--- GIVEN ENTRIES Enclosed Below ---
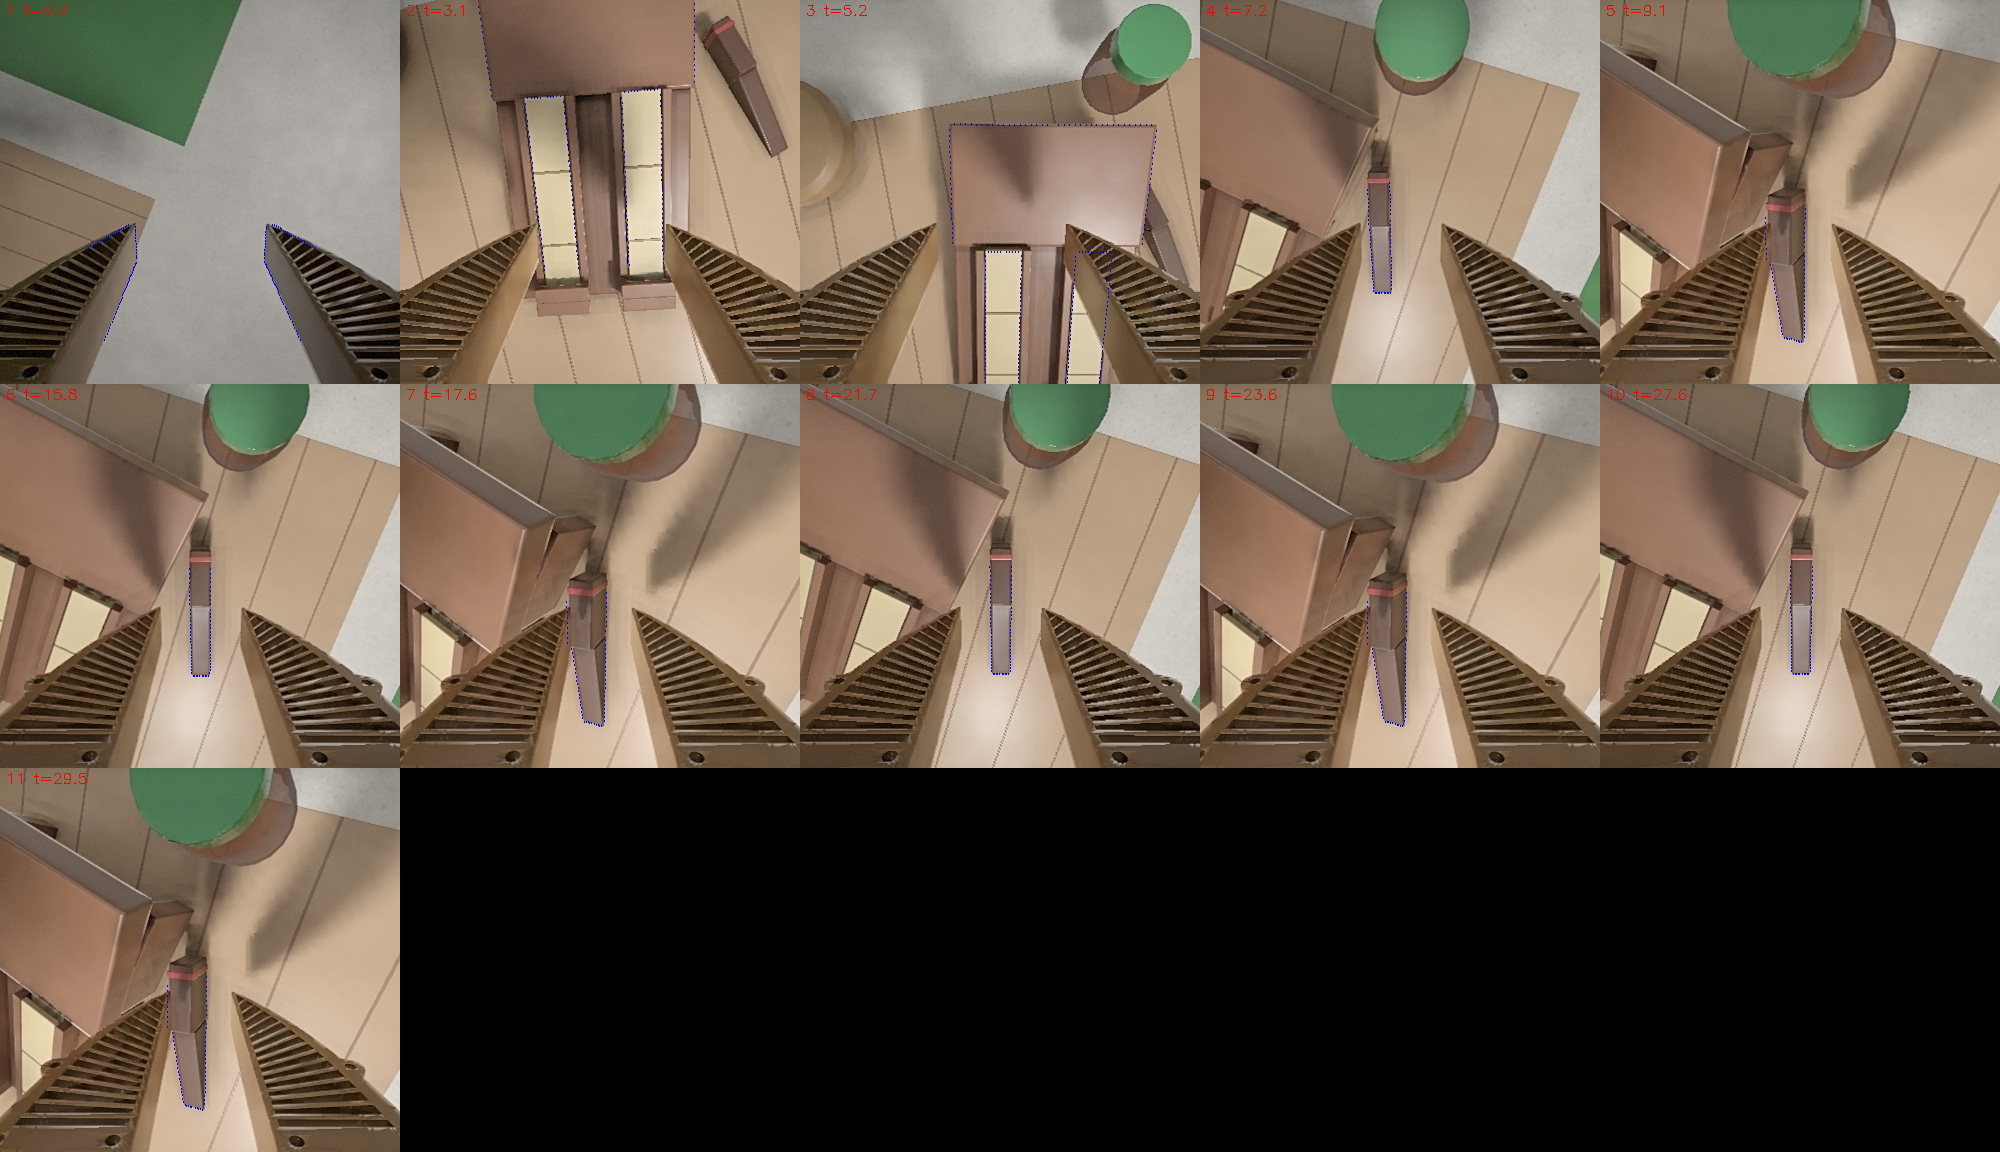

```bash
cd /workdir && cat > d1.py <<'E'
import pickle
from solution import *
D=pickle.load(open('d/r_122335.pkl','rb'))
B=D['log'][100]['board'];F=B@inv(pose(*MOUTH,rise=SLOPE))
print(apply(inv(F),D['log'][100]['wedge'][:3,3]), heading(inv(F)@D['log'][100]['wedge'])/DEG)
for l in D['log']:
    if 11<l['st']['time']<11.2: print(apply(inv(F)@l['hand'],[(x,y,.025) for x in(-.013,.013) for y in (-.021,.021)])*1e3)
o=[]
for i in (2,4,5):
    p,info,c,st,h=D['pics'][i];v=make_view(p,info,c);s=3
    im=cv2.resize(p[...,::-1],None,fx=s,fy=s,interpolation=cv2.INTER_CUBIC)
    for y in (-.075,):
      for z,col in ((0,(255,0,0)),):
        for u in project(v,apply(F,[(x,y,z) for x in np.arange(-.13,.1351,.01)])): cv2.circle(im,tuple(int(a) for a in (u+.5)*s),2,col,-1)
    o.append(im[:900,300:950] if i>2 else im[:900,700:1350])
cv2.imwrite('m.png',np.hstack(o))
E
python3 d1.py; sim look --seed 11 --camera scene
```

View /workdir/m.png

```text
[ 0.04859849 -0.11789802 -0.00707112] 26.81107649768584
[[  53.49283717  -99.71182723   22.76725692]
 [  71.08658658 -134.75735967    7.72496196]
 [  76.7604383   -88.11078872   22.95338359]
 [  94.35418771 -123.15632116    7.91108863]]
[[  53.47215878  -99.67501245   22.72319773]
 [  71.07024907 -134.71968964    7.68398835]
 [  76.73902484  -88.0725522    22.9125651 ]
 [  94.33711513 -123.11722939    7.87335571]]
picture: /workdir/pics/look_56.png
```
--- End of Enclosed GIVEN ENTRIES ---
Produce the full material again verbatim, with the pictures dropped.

```bash
cd /workdir && cat > d1.py <<'E'
import pickle
from solution import *
D=pickle.load(open('d/r_122335.pkl','rb'))
B=D['log'][100]['board'];F=B@inv(pose(*MOUTH,rise=SLOPE))
print(apply(inv(F),D['log'][100]['wedge'][:3,3]), heading(inv(F)@D['log'][100]['wedge'])/DEG)
for l in D['log']:
    if 11<l['st']['time']<11.2: print(apply(inv(F)@l['hand'],[(x,y,.025) for x in(-.013,.013) for y in (-.021,.021)])*1e3)
o=[]
for i in (2,4,5):
    p,info,c,st,h=D['pics'][i];v=make_view(p,info,c);s=3
    im=cv2.resize(p[...,::-1],None,fx=s,fy=s,interpolation=cv2.INTER_CUBIC)
    for y in (-.075,):
      for z,col in ((0,(255,0,0)),):
        for u in project(v,apply(F,[(x,y,z) for x in np.arange(-.13,.1351,.01)])): cv2.circle(im,tuple(int(a) for a in (u+.5)*s),2,col,-1)
    o.append(im[:900,300:950] if i>2 else im[:900,700:1350])
cv2.imwrite('m.png',np.hstack(o))
E
python3 d1.py; sim look --seed 11 --camera scene
```

View /workdir/m.png

```text
[ 0.04859849 -0.11789802 -0.00707112] 26.81107649768584
[[  53.49283717  -99.71182723   22.76725692]
 [  71.08658658 -134.75735967    7.72496196]
 [  76.7604383   -88.11078872   22.95338359]
 [  94.35418771 -123.15632116    7.91108863]]
[[  53.47215878  -99.67501245   22.72319773]
 [  71.07024907 -134.71968964    7.68398835]
 [  76.73902484  -88.0725522    22.9125651 ]
 [  94.33711513 -123.11722939    7.87335571]]
picture: /workdir/pics/look_56.png
```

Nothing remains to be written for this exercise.